I have been looking a lot at SOA recently. Isn't CORBA exactly the same thing as SOA?
SOA as a concept has been around for years, but was only more recently named as such. There are many technologies that can be said to implement SOA - either completely, or aspects of it. CORBA could be said to be one of them, although the term wasn't around when CORBA was created.
CORBA certainly implements are large part of the SOA surface area, but I don't think you could say it does so completely (whatever that means). SOA can be a bit vague.
In addition to the fact already mentioned, that SOA is an architecture, and CORBA a specific implementation.
CORBA doesn't implement SOA
the main difference is that CORBA is Object Oriented or Component Oriented and SOA is Service Oriented
The main technical difference (in my opinion) is that in SOA you pass messages (or data objects) and in CORBA you can pass generic objects (which can have methods) so although you can implement SOA using CORBA (by limiting you self to a subset of the functionality), the standard way of using CORBA isn't service oriented.
The difference between CORBA and SOA is that CORBA is a specific technology, whereas SOA is a style of architecture.
SOA as a concept has been around for years, but was only more recently named as such. There are many technologies that can be said to implement SOA - either completely, or aspects of it. CORBA could be said to be one of them, although the term wasn't around when CORBA was created.
CORBA certainly implements are large part of the SOA surface area, but I don't think you could say it does so completely (whatever that means). SOA can be a bit vague.
While there is no "official" definition of SOA, part of the point of it is to decouple the various services from each other. This includes possibly decoupling the implementation (platform and technology) used in the service. As an example if one exposes a service via WebServices, any client be it java/python/.Net etc... could consume this service - but utilizing a RPC/remote procedure call framework will often tie you into a particular platform/implementation in order to call the service.
Corba does offer some of what SOA promises, but is at best a subset of what SOA is "meant to be"
The main difference though is that SOA is a general architectural concept, while Corba is a technology implementation of the RPC/Remoting concept
Not really. SOA is an architectural style while CORBA is a particular technology with which you can implement SOA.
CORBA and SOA are both architectures. It is wrong to say CORBA it is an implementation. It is not. It is an architecture, a vision of systems build with objects. SOA is also an architecture, a vision of systems build with services. They both are ways to organize your systems as a collection of either objects or services.
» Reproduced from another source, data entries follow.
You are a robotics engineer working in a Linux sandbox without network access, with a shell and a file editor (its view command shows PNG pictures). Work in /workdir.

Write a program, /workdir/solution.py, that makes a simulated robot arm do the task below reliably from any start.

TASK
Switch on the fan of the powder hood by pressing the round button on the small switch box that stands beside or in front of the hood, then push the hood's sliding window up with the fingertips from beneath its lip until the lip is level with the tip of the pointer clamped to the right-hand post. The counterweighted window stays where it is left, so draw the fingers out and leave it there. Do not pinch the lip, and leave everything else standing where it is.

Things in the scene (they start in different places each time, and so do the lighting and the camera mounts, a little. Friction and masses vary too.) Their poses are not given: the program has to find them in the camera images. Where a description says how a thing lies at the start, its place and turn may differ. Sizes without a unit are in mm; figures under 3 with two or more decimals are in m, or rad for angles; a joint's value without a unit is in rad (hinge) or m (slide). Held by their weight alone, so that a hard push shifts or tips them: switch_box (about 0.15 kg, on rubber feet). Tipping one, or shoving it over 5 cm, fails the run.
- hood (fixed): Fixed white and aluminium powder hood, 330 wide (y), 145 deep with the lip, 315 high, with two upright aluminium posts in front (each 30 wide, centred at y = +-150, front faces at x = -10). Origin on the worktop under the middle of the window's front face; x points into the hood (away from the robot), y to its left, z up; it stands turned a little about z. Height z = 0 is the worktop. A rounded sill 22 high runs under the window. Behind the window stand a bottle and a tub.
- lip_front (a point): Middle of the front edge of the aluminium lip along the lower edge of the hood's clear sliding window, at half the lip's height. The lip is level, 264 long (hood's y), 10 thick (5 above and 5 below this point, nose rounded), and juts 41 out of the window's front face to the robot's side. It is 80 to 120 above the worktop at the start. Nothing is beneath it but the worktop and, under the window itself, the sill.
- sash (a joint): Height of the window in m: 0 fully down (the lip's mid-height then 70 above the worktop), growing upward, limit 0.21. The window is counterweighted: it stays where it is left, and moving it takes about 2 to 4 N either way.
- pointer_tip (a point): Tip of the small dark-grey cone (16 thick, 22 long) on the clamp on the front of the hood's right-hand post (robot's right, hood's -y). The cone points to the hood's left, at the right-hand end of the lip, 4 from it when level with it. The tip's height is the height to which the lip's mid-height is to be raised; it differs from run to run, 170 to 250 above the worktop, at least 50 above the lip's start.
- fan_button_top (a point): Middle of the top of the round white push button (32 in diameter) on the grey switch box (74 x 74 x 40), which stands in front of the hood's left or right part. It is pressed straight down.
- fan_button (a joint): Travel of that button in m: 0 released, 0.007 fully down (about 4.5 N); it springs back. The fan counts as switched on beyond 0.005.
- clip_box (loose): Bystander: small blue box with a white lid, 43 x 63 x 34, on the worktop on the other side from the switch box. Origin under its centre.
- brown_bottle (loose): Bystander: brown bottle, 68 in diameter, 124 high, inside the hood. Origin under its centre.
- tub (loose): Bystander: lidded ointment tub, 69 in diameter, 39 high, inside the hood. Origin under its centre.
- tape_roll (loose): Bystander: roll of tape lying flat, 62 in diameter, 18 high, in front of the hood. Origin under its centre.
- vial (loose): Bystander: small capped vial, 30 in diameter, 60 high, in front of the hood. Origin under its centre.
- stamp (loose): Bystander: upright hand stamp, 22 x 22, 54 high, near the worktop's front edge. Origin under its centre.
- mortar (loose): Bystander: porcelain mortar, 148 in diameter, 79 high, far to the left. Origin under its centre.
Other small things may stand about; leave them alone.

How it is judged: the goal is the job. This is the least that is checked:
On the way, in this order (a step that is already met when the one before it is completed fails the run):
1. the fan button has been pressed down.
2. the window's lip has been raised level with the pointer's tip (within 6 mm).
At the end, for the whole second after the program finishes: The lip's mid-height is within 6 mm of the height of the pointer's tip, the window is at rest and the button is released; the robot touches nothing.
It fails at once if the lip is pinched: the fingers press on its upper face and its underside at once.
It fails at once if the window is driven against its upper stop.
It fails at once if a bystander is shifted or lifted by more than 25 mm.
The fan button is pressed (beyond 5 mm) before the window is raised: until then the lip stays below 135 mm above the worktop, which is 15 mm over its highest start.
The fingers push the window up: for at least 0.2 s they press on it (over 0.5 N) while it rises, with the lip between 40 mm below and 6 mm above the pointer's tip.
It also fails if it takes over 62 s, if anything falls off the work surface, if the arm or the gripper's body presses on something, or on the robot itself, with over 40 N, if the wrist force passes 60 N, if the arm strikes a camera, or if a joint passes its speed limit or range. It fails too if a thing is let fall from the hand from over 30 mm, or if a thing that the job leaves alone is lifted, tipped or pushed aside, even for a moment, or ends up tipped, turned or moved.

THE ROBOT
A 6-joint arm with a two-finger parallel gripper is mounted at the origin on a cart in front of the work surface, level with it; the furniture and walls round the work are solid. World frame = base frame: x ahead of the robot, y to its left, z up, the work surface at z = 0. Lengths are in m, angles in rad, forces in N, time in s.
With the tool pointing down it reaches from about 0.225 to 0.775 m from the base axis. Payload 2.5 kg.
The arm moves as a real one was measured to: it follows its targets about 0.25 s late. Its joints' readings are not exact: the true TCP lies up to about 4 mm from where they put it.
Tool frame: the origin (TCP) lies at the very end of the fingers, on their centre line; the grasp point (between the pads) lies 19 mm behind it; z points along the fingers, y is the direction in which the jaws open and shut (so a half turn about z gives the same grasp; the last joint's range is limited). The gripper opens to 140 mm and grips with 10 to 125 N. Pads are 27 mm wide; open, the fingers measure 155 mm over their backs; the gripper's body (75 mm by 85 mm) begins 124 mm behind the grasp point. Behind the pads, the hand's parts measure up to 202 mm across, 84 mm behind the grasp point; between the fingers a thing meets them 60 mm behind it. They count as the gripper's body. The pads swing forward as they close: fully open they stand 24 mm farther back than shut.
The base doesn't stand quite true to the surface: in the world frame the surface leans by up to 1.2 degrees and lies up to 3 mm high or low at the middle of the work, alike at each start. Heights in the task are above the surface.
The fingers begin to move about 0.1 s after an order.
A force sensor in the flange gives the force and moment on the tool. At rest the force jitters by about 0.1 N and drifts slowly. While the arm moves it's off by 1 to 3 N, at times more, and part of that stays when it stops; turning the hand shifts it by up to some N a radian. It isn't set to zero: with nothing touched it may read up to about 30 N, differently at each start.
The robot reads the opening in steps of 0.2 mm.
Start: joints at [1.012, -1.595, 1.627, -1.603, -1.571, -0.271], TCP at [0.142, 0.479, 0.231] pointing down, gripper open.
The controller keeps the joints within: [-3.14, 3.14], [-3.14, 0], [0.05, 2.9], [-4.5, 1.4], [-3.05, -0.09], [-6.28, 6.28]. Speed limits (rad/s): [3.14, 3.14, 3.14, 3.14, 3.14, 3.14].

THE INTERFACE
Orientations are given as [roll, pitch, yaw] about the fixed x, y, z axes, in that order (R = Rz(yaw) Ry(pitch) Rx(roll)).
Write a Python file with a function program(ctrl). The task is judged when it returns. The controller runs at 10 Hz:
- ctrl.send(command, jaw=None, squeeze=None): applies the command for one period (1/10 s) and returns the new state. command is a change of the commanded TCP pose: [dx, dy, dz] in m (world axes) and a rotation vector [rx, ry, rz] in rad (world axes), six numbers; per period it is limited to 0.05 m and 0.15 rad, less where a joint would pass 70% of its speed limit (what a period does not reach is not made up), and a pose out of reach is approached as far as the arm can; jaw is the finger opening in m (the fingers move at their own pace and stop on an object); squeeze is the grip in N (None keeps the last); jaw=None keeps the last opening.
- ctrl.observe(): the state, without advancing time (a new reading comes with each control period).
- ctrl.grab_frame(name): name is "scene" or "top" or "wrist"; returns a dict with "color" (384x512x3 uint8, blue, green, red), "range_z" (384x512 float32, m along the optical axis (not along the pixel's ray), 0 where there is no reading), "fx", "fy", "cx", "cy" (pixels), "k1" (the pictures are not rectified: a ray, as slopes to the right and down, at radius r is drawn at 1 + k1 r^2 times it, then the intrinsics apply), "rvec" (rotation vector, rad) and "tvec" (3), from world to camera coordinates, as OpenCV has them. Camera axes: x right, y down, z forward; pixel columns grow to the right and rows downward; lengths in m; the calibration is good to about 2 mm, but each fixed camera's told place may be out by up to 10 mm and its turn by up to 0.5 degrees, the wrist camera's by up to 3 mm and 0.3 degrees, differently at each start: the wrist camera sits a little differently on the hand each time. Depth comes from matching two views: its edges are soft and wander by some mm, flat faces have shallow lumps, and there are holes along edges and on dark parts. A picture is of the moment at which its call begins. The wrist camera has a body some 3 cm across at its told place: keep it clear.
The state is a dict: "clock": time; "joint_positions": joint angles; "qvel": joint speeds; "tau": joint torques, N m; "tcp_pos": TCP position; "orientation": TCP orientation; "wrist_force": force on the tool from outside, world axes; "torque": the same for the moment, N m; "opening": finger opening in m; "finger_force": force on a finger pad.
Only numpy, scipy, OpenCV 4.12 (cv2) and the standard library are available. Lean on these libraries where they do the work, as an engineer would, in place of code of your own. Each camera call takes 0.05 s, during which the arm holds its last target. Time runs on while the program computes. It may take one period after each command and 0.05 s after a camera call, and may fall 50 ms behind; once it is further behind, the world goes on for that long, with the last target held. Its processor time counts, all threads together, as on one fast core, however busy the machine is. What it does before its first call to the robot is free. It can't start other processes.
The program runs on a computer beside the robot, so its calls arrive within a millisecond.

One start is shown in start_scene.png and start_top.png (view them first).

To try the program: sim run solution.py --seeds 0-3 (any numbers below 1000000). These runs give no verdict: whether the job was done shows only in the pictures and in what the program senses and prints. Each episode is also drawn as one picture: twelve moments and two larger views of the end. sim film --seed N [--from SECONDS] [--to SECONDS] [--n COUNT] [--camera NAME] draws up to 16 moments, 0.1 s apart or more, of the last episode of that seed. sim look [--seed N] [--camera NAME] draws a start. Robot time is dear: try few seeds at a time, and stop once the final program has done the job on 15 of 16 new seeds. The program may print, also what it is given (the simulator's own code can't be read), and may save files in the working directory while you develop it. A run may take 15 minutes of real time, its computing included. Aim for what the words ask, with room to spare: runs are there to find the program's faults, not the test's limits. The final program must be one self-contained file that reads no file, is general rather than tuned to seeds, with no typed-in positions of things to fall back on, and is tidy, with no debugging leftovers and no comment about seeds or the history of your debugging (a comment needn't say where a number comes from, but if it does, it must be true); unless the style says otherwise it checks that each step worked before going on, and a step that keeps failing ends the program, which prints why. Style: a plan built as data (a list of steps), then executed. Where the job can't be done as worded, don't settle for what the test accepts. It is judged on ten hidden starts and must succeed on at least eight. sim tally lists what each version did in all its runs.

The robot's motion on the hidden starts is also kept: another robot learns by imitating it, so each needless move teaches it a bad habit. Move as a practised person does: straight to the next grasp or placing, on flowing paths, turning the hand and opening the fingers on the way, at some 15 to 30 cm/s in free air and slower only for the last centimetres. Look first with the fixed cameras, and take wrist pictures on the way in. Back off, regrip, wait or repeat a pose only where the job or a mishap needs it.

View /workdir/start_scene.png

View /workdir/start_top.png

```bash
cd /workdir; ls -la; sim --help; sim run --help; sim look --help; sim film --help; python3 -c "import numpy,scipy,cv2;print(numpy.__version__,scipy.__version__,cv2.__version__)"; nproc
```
There are specific implementations for CORBA as well as for SOA.
They are both technologies. They both give you receipts and recommendations for structuring your systems and for managing complexity. There are tools developed by third parties to support these technologies for both of them.
The objects in a Common ORB Architecture (CORBA) provide services so you can think of a translation between Service Oriented Architecture (SOA) and Common ORB Architecture. They are not the same thing, but one can imagine implementing a software system with either the one or the other, making them, from a certain point of view, equivalent.
They are not the same thing in the same way as Object Oriented Programming and Structured Programming or Functional Programming are not the same thing, although one could use any of the above mentioned programming styles to implement a certain functionality.
They are inherently different because one depends on the technology (CORBA) and the other doesn't.
- CORBA is an open standard developed by the OMG (Object Management Group) for the use ORB (object request broker) middleware with a great focus on interoperability (software platforms, hardware platforms and programming languages).
- SOA is a style of software design where services are provided to the other components by application components, through a communication protocol over a network. The basic principles of service-oriented architecture are independent of vendors, products and technologies.
I had the same doubt as you because the definition of SOA is too broad and I can see many concepts of CORBA can be mapped naturaly to SOA's terminology. For example in CORBA, clients (objects) ask to servers (also objects) to do some work through a communication protocol over a network. Moreover CORBA implementations provide general services like logging and event support. I think this link summarizes the relation between CORBA and SOA:
The first service-oriented architecture for many people in the past was with the use of Object Request Brokers (ORBs) based on the CORBA specification. The CORBA specification is responsible for really increasing the awareness of service-oriented architectures.